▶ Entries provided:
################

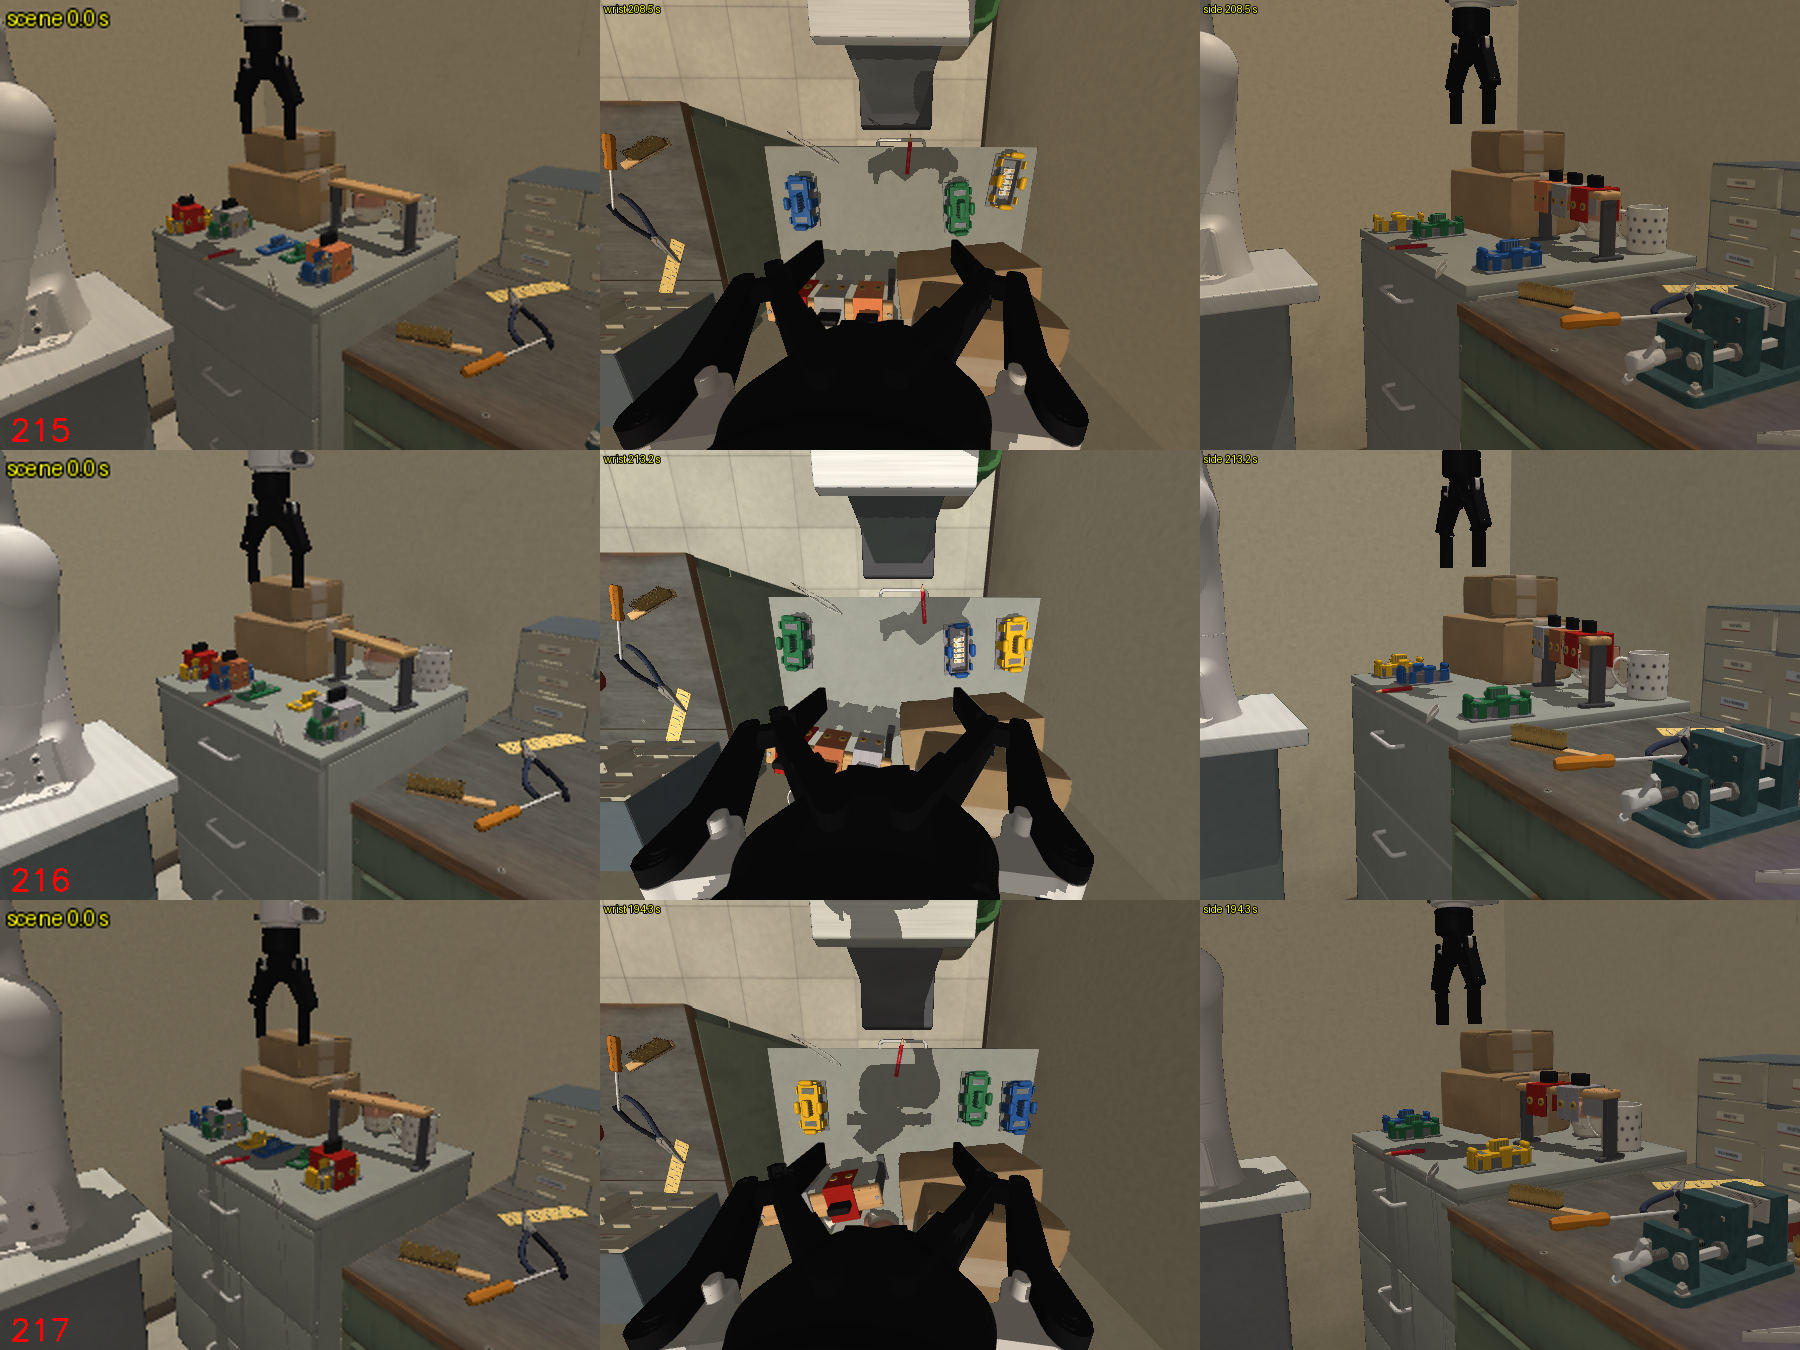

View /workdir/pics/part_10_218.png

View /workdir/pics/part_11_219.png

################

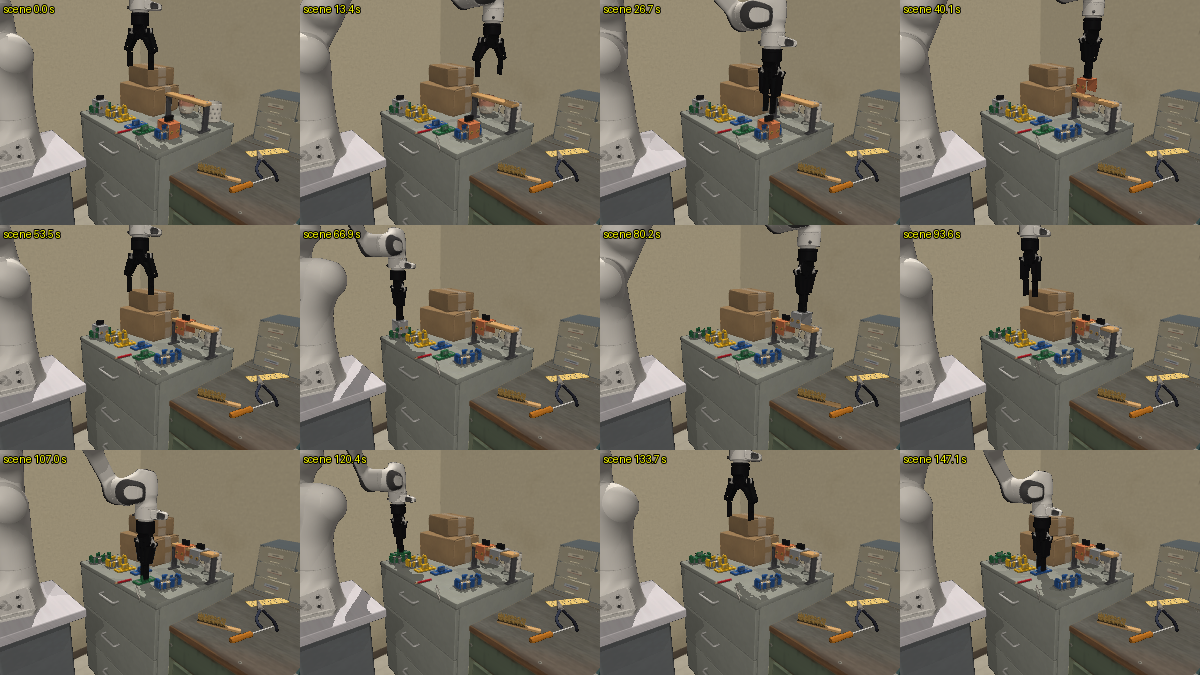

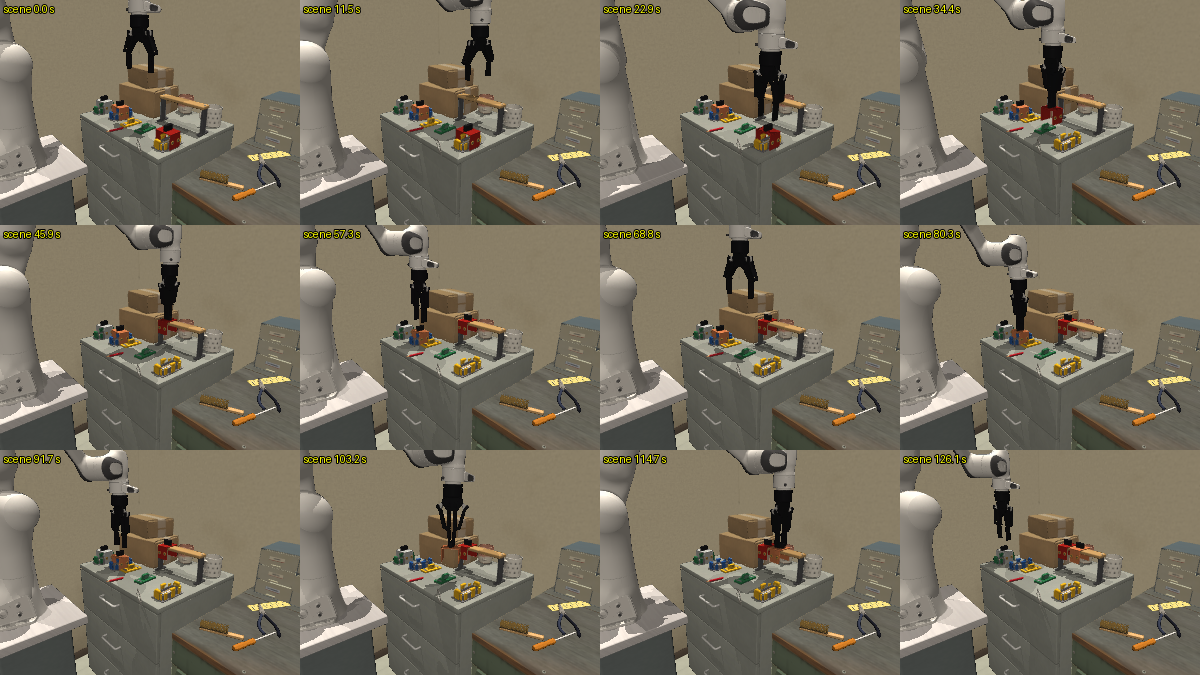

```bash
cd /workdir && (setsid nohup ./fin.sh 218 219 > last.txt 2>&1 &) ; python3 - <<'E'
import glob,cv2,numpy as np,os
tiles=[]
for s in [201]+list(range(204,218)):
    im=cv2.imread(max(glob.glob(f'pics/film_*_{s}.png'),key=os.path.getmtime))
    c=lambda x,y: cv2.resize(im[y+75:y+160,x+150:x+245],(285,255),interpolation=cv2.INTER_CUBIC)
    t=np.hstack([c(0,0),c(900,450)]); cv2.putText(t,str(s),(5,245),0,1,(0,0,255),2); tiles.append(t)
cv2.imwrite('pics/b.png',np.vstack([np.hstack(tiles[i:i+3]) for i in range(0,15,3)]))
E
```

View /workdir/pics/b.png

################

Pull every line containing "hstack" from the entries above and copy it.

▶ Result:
    t=np.hstack([c(0,0),c(900,450)]); cv2.putText(t,str(s),(5,245),0,1,(0,0,255),2); tiles.append(t)
cv2.imwrite('pics/b.png',np.vstack([np.hstack(tiles[i:i+3]) for i in range(0,15,3)]))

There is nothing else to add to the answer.